In years past, I've heard comments such as, "Why do we have to learn about electronics? I took this class so I could learn mechanics!" I have always used this moment as a teaching opportunity to explain the complexity of the modern automobile to our young techs-in-training. When I heard no reaction after introducing our curriculum, I still felt I had to explain the need for our electrical/electronics section. I was pleased to tell them we had acquired five General Motors Corp. (GM) Specialized Electronics Trainers (SET) recently. "You will," I explained, "receive the exact same training that all GM technicians get when they go to the training centers." Now I saw some reaction.

This month in Tech to Tech, I'd like to share with you some of the information being presented in my advanced classes this year.

Students in my curriculum are required to build circuits shown in schematics and test them using a Fluke digital volt/ohm meter (DVOM). After we build a strong basic electrical foundation in our students, we move on to more advanced electronic concepts. For this article, I will simply share some of the core data presented in today's electronics courses. This article will not only give you some insight as to what future techs are learning, but also serve as a refresher course to any automotive electrical/electronics training you may have received in the past.

Properties of Electricity

Today's technician must be able to define the properties of electricity, including EMF potential (voltage), current (amperes), resistance (ohms), and power (watts). One should also be able to explain the difference(s) between AC and DC current.

In my class, students conduct a compass current detector experiment in which they use a compass to indicate current flow in a circuit. These hands-on projects are great learning tools, but again, for our purposes here, I can only share some information with you.

Detecting Current Flow

A number of electrons gathered in one place constitute an electrical charge called an electrical potential or "voltage." Voltage is measured in volts (V). Since it is used to "move electrons," an externally applied electrical potential is sometimes called an "electromotive force" or EMF. Potential, voltage, and EMF all mean the same thing.

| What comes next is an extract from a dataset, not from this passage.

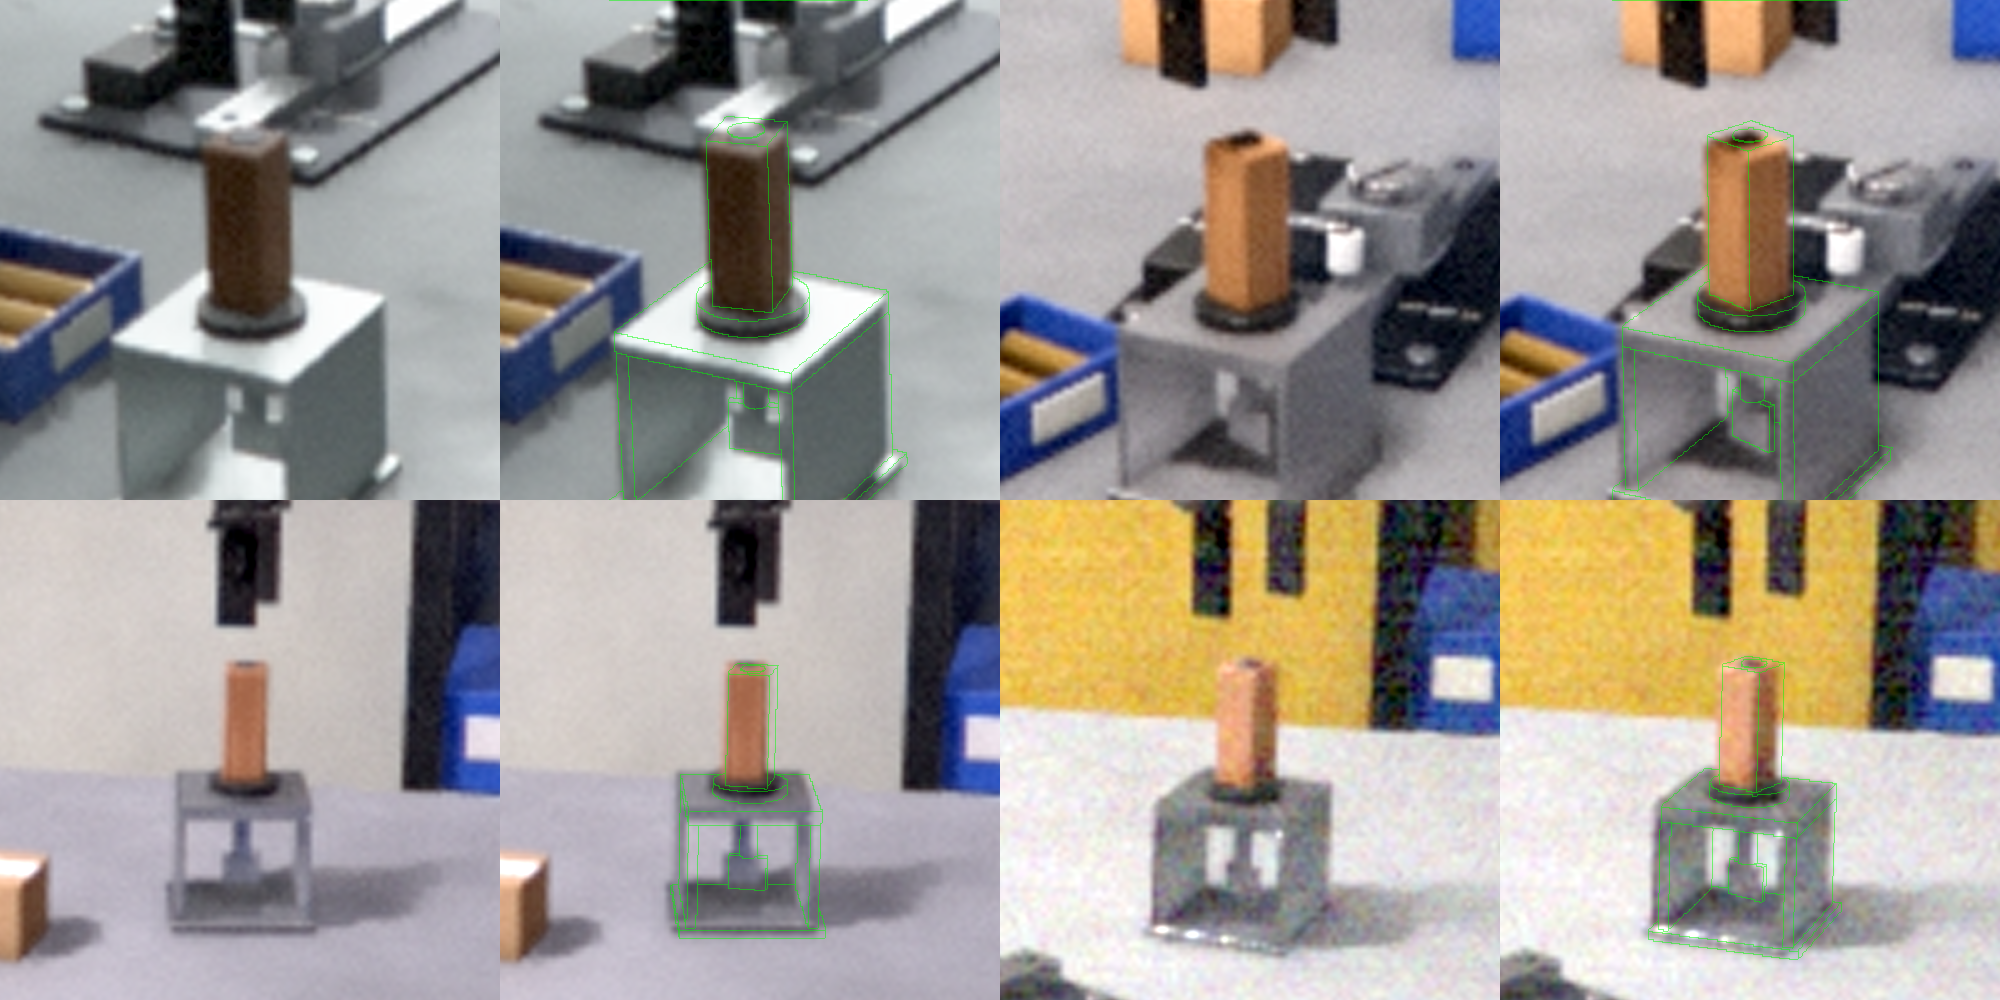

Voltage is often described as an electrical "pressure" that drives electron flow or current. This pressure is known as electromotive force, or EMF. A battery and generator are automotive devices used to provide the pressure, or voltage, required to operate electrical components.

This pressure, or voltage, exists only when there is a higher potential of electrons at one point than at another point. This difference in potential is voltage. Therefore, voltage is pressure available to push electrons from the power supply through the circuit and back to the power supply.

There are two types of voltage: direct current, more commonly called DC; and alternating current, more commonly called AC.

Direct current is best described as a direct or continuous flow of electrons in one direction. Most automotive systems use DC because it can be stored electro-chemically in a battery.

Alternating current is best described as an alternating - or back and forth - flow of electrons. Automotive generators produce AC potential, which is easier to produce in a generator due to the laws of magnetism, but extremely difficult to store. Generators incorporate special circuits that convert the AC to DC before it is used in a vehicle's electrical system.

Current, Flow and Electron Theory

The movement of electrons in a circuit is the flow of electricity, also called "current." Current is measured in units known as amperes or amps (A). An amp expresses how many electrons are moving through a circuit at a given time. The time interval we use in electronics is the second. The more electrons moving through a circuit, the higher the amperage.

Current flow is usually shown as flowing from the positive terminal to the negative terminal. This current flow is called the "conventional theory." Another way of describing current flow is called the "electron theory," which states that current flows from the negative terminal to the positive terminal. The conventional theory and the electron theory are two different ways of describing the same current flow.

Essentially, both theories are correct. The electron theory follows the logic that electrons move from an area of many electrons (negative charge) to one of few electrons (positive charge). However, in describing the behavior of semiconductors, we often describe current as moving from positive to negative.

The important thing to know is which theory is being used by the service literature you happen to be using. Service manual schematics use conventional current flow theory.

Conductors

Electrons move along a path called a conductor. They move by traveling from atom to atom. Materials that make it easy for electrons to move through them are called "good conductors." Examples of good conductors include aluminum, copper, silver and gold. A material is a good conductor if it has many free electrons, or electrons that can be easily removed.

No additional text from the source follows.